Antagonism of the renin-angiotensin system can counteract cardiac angiogenic vascular endothelial growth factor gene therapy and myocardial angiogenesis in the normal heart.

BACKGROUND: The aim of this study was to test the hypothesis that angiotensin converting enzyme inhibition or angiotensin II antagonism can counteract cardiac human vascular endothelial growth factor-A165 (phVEGF-A165) induced angiogenesis.
METHODS: Mice were given a single intramyocardial injection of phVEGF-A165. Either enalapril or candesartan was given subcutaneously for 10 consecutive days. Hearts were harvested and capillary count was performed by immunohistochemistry. With similar design, groups of mice were sacrificed after 24 h for the determination of tissue expression of phVEGF-A protein, mRNA expression of mouse VEGF-A, and VEGF receptors 1 and 2, after pEGFP-Luc transfection for luciferase expression.

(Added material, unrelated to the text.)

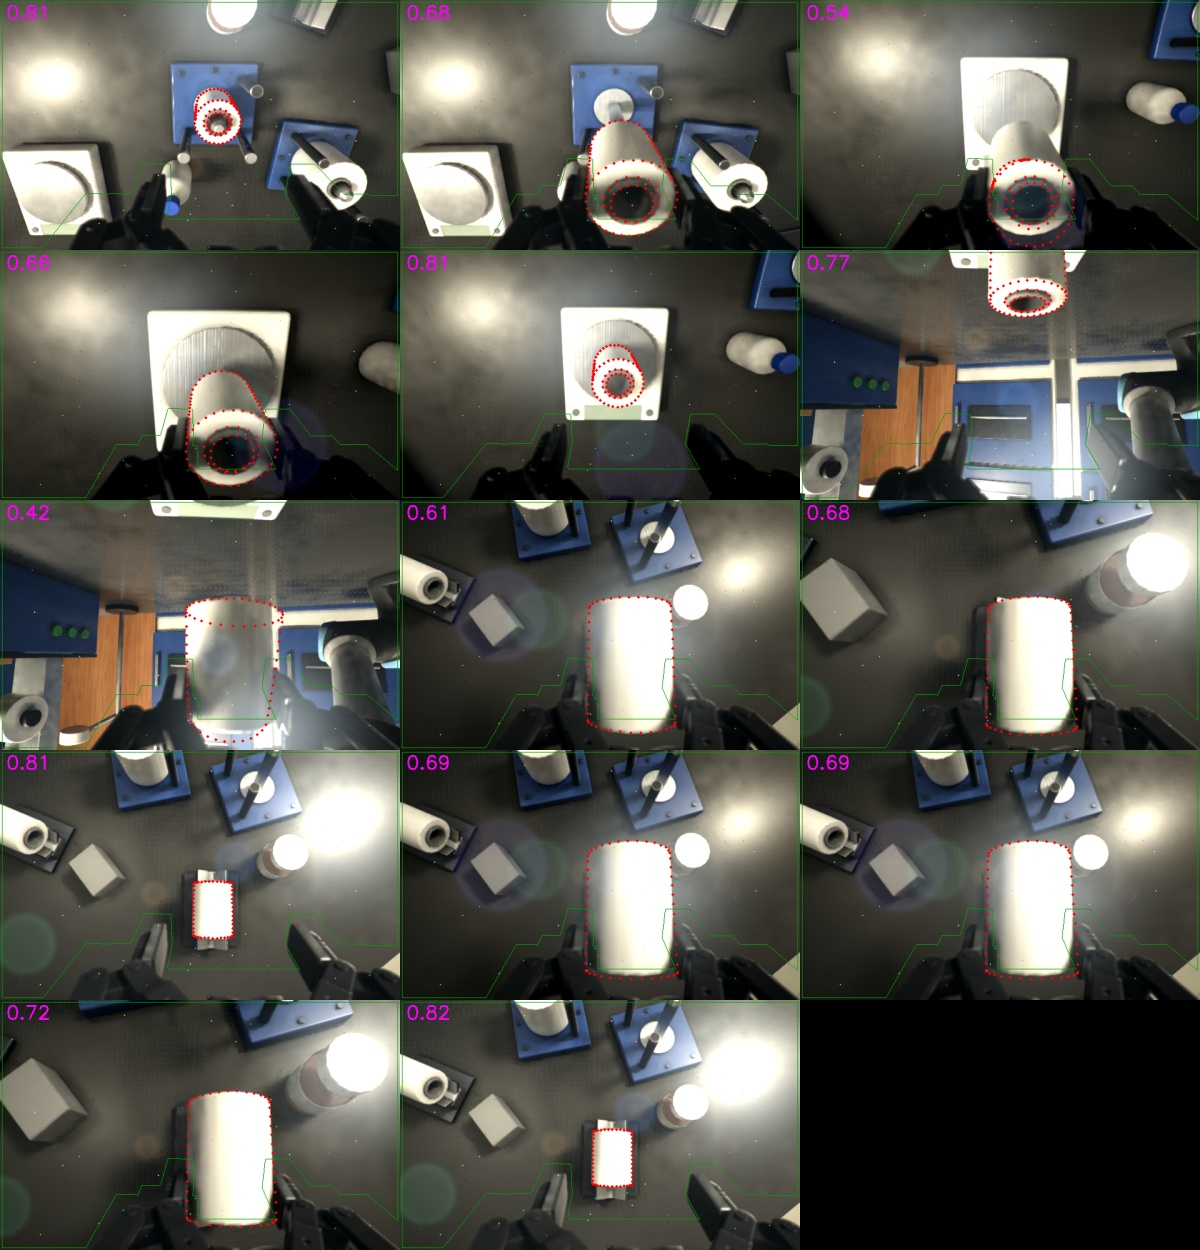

RESULTS: Increased myocardial capillary density (P < .02) induced by phVEGF-A165 was counteracted by both enalapril (P < .07) and candesartan (P < .02) and then did not differ from control values. We found that phVEGF-A165 induced myocardial hVEGF-A expression (110 +/- 15 pg/heart, P < .0001). Both enalapril and candesartan decreased (P < .01) expression of hVEGF-A to a level not different from control values. Although phVEGF-A165 upregulated (P < .0001) mVEGFR-2, addition of candesartan downregulated endogenous mVEGF-A (P < .0001) and mVEGFR-2 (P < .0001) below the level in normal myocardium. Enalapril or candesartan did not effect luciferase expression.
CONCLUSIONS: Enalapril and candesartan both specifically inhibit phVEGF-A165 induced myocardial angiogenesis in the normal heart. The mechanism of inhibition is a combination of inhibition of cardiac hVEGF-A expression and of decreased endogenous expression of the mVEGF ligand and receptor system.